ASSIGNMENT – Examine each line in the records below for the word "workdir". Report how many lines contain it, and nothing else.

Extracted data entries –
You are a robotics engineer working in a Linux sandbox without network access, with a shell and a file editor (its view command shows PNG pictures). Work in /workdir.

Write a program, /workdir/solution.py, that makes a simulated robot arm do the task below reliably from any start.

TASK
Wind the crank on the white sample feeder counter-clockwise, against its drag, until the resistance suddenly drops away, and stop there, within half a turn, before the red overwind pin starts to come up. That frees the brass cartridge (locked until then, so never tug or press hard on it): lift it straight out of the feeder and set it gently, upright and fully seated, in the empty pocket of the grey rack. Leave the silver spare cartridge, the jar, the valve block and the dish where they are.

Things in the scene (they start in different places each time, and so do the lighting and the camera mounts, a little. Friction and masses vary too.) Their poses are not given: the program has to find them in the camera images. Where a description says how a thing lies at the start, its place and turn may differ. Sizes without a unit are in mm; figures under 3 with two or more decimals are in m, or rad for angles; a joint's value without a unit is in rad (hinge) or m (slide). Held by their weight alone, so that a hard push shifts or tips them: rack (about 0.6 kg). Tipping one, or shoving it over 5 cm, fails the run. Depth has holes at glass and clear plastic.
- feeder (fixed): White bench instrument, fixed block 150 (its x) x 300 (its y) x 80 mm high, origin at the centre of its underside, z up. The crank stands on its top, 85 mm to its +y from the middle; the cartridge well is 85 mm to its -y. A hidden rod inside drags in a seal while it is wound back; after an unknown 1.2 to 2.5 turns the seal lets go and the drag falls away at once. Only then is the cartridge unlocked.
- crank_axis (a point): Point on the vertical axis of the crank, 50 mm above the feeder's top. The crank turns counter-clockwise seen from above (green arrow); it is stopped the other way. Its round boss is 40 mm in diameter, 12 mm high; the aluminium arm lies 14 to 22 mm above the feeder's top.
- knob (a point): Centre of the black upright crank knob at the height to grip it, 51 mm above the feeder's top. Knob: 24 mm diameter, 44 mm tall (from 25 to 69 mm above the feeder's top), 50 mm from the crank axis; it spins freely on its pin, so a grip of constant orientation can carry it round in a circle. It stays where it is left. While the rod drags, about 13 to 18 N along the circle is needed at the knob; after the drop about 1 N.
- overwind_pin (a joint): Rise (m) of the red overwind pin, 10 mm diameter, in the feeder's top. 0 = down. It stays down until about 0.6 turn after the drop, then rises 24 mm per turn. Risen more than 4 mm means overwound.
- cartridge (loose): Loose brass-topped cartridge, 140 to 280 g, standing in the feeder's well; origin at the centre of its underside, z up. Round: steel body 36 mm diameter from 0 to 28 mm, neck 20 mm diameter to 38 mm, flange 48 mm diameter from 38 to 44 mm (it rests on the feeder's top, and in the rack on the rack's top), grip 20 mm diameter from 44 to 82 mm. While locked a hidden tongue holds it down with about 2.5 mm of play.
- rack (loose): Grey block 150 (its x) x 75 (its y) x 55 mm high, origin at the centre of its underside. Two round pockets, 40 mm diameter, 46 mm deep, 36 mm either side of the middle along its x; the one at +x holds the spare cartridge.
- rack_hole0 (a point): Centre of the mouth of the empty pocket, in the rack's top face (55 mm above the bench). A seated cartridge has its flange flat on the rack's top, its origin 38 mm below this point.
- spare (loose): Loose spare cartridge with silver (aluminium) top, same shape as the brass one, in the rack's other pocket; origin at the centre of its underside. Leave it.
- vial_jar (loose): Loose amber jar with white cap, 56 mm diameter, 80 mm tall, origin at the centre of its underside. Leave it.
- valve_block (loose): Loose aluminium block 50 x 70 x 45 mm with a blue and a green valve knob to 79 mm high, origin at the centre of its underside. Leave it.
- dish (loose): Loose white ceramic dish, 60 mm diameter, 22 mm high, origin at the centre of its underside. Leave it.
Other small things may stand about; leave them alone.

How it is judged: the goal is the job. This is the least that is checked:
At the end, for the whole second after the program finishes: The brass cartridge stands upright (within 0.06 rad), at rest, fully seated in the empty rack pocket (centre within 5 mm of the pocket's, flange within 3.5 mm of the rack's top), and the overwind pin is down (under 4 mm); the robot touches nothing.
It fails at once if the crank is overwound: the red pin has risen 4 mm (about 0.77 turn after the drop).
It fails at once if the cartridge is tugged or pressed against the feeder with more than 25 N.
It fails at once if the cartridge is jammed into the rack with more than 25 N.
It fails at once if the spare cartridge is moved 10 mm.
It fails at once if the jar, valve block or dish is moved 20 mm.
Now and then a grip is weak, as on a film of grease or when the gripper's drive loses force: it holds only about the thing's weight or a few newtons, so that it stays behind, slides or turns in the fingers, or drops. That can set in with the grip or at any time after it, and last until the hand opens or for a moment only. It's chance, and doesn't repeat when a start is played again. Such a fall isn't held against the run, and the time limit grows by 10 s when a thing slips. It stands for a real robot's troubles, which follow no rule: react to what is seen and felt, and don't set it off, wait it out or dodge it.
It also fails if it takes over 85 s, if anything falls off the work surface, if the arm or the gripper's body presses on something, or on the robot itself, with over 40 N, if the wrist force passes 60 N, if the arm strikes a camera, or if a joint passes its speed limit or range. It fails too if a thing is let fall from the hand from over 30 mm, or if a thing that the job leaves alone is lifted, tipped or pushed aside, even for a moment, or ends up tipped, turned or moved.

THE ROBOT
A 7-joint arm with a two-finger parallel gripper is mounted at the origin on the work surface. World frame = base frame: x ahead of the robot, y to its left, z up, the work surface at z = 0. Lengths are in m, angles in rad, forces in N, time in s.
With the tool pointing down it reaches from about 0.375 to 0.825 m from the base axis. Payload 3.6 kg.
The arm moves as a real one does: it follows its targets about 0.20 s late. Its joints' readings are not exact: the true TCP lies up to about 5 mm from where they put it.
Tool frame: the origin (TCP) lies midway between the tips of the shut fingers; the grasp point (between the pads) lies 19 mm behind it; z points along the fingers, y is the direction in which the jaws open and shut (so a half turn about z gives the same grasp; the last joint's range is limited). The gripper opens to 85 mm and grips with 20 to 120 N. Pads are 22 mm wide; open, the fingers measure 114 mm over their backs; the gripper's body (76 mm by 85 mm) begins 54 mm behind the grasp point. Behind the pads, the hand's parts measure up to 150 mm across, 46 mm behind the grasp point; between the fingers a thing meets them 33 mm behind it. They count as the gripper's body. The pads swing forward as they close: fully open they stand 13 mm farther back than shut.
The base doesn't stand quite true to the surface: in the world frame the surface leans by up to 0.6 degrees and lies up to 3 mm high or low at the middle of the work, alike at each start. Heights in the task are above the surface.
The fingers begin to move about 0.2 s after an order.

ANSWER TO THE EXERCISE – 2